A number of other objects were subsequently brought down,—a chalice, evidently the property of some church, a silver waiter, a clergyman's cassock, a number of silver spoons bearing the arms of the family of Langdale, and a whole mass of miscellaneous articles, some valuable, some perfectly worthless. But Mr. Sykes put his foot firmly upon the chest after it was laid upon the ground, saying, "Take notice, doctor, that I do not open this till there are plenty of witnesses." The moment, however, that the Prince de Soubise and Edward had descended, he called upon them to remark what the chest contained, and proceeded to the examination.

It is not my intention to give a descriptive catalogue of old papers; but, after turning over many documents of no great importance, a parchment was found and opened, and the Prince de Soubise instantly put his finger on the lowest part of the fifth sheet, saying, "There stands my name."

"Well," said Dr. Winthorne, "I can easily conceive this old man stealing the sacrament-cup and the silver spoons. I remember the robbery of the church quite well. Those he could melt down, and he was a great fool for not doing it. But why he should take Brother Wynstone's gown, which he could never dare to wear, and why he should steal this box of papers, which he could make no use of, I cannot imagine."
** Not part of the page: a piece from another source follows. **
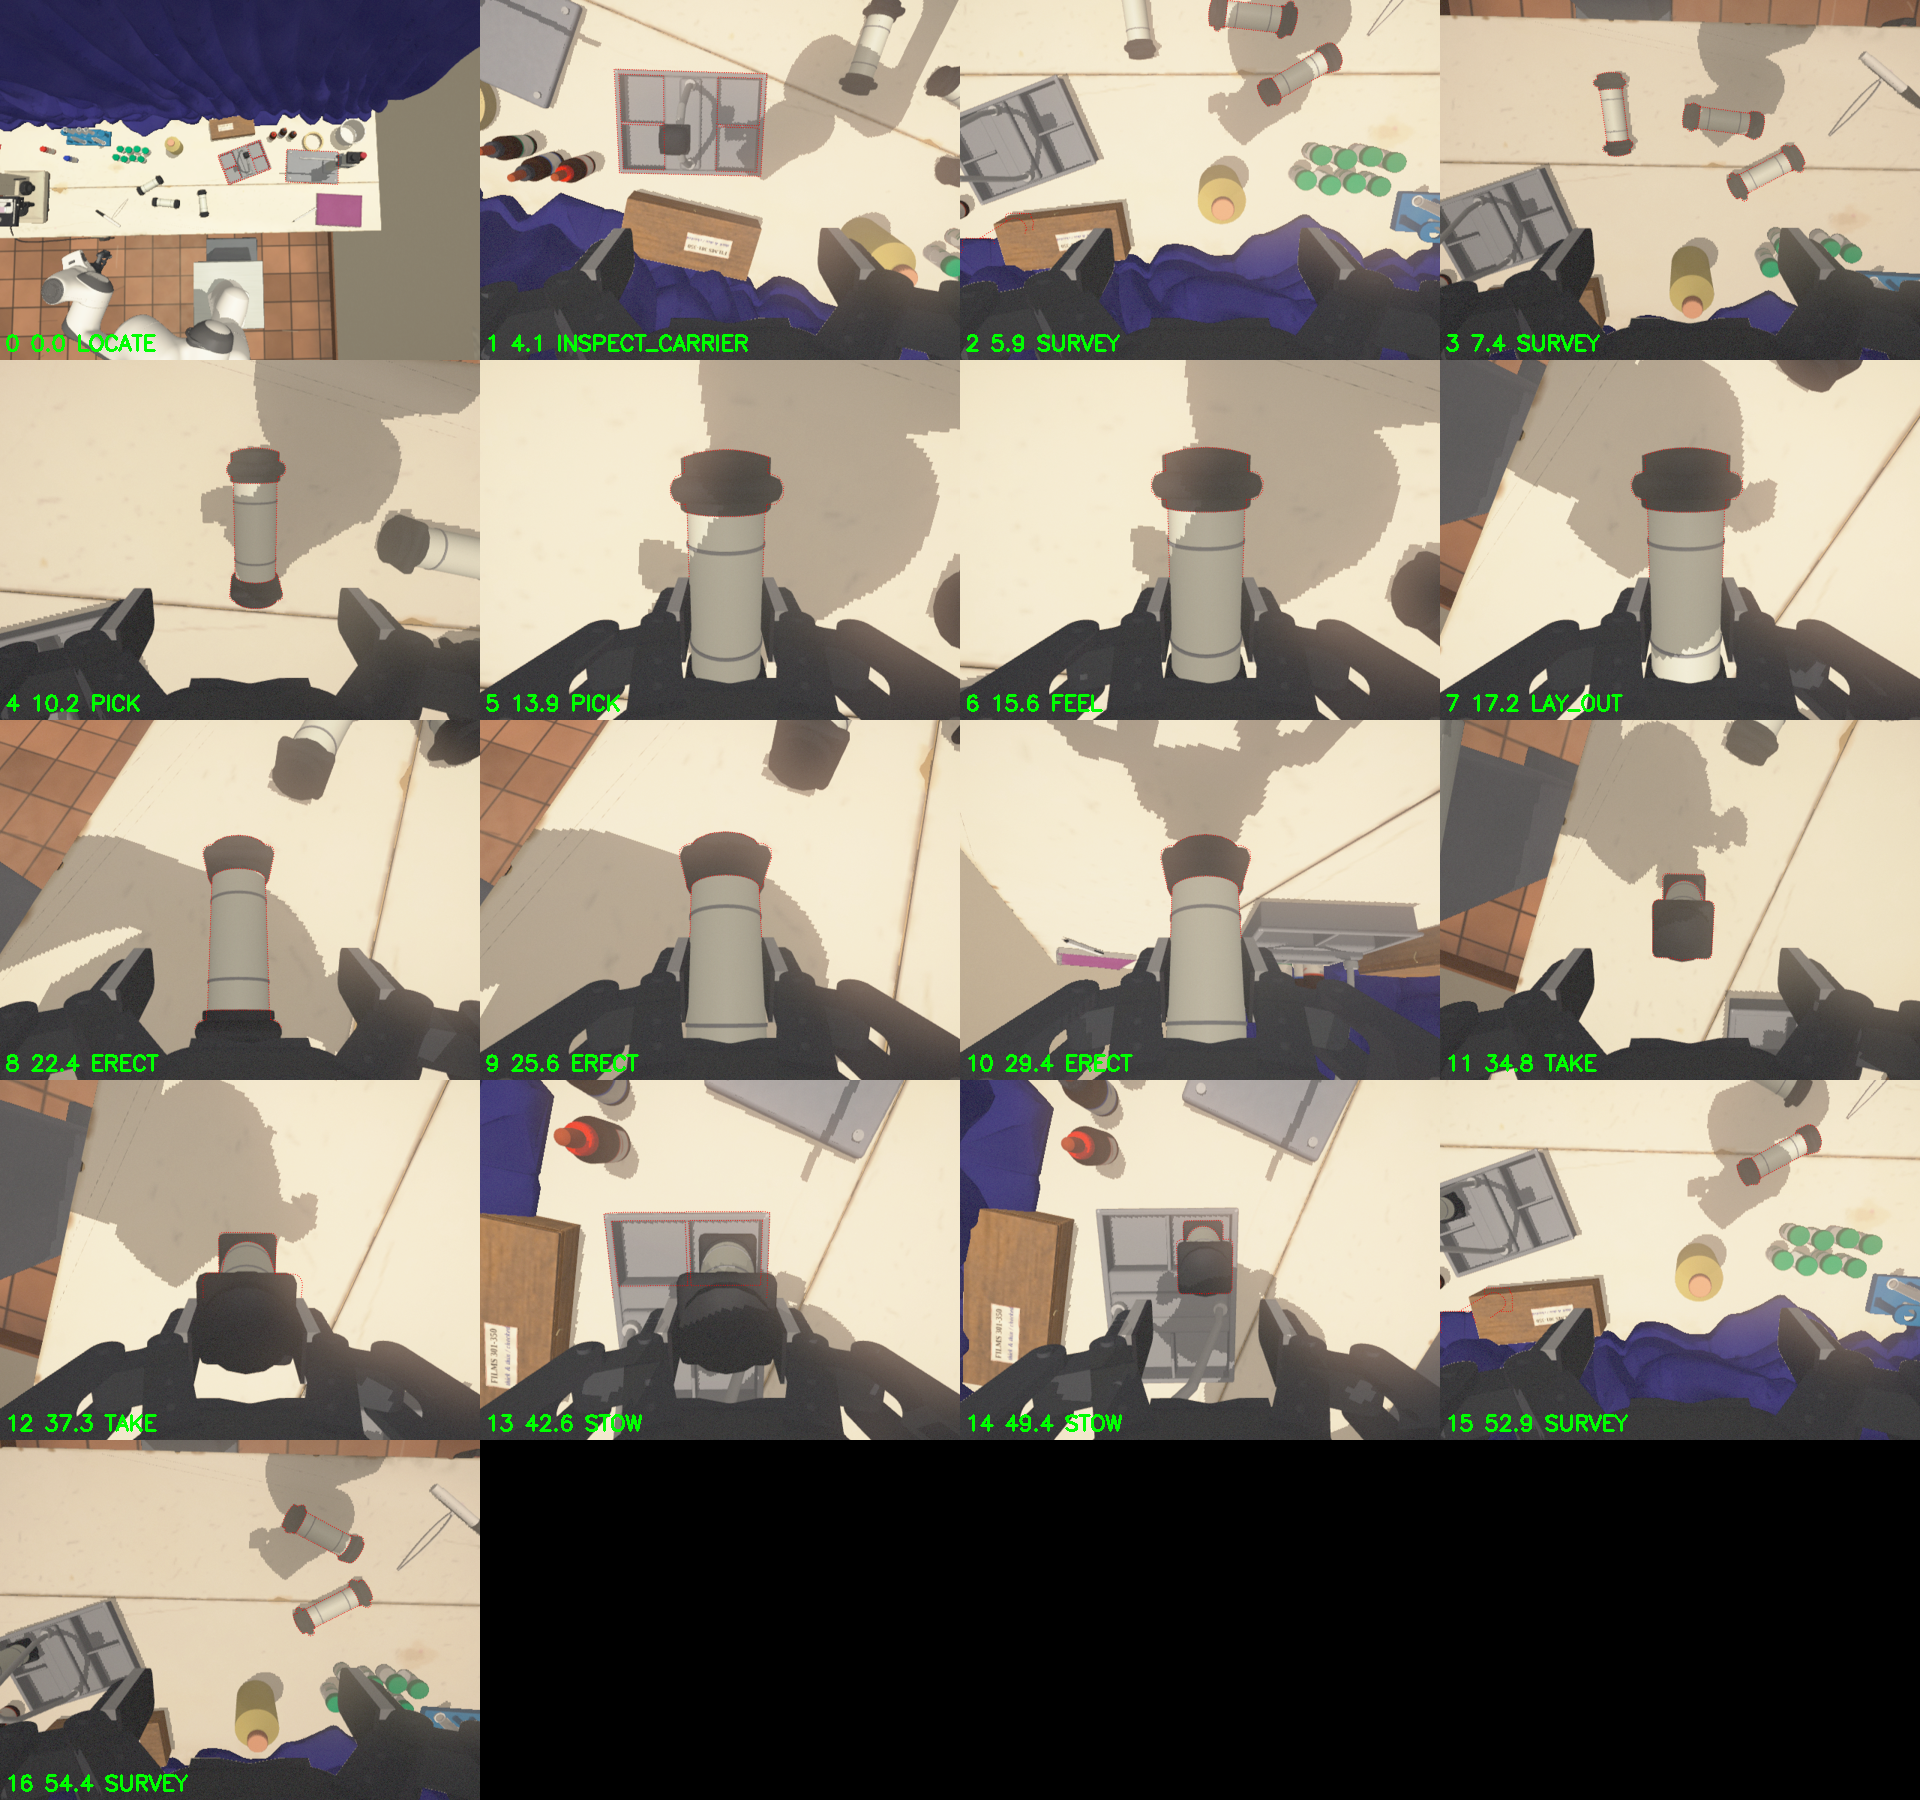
It is impossible for any writer of history to discover and describe the real motives of one-half the actions he relates; and what it was that moved old Grimes the sexton at that moment I cannot at all pretend to say, but he certainly mumbled, in low and tremulous accents, and with some tears, "I thought it was my lady's jewel-case."

The scene which then took place is not worthy of description. Let the reader imagine the congratulations that were poured upon Edward Langdale, how all his friends shook hands with him heartily, how Pierrot, who from his knowledge of English understood the whole, almost danced with joy, and how the servant of the Prince de Soubise, seeing all the rest do it, shook hands with him too, and wished monsieur a good morning, being the two principal words he possessed. A cart was procured, and also a constable; under whose charge, escorted by Dr. Winthorne's servant, Mr. Grimes and the contents of his magpie's nest—with the exception of the all-important settlement, which Mr. Sykes would not part with—were carried over to Applethorpe that night.

Dr. Winthorne and his party had preceded them by nearly an hour, and very important business occupied the remainder of the day till it was time to retire to rest. On that business we need not dwell at present; but in order not to be obliged to turn back to a character which, however important, has appeared but briefly, let me say that that very night Mr. Grimes, in the first terror of detection, made a full and frank confession of all he had done. He had been one of the first to enter the house on the night of the fire, and had met Lady Langdale carrying the case which contained her marriage-settlement. He had instantly asked her after her boy; and, dropping the case, she had flown to Edward's room to see if he had been rescued by his father. The sexton, concluding that the case contained her jewels, had seized upon it and carried it off. At first he had concealed it under some of the bushes, but had afterward carried it up into what was called the ivy-tower, which, having been vacant and in ruins for some years, he imagined would never be searched. When asked why he had not carried it to his own cottage, he replied, "Because that was certain to be examined as soon as they discovered that any thing was lost." He was never prosecuted for the thefts he had committed; but he died some seven weeks after,—perhaps as much from shame and disappointment as disease; and thus he never had the pleasure of burying Mr. Martin Sykes.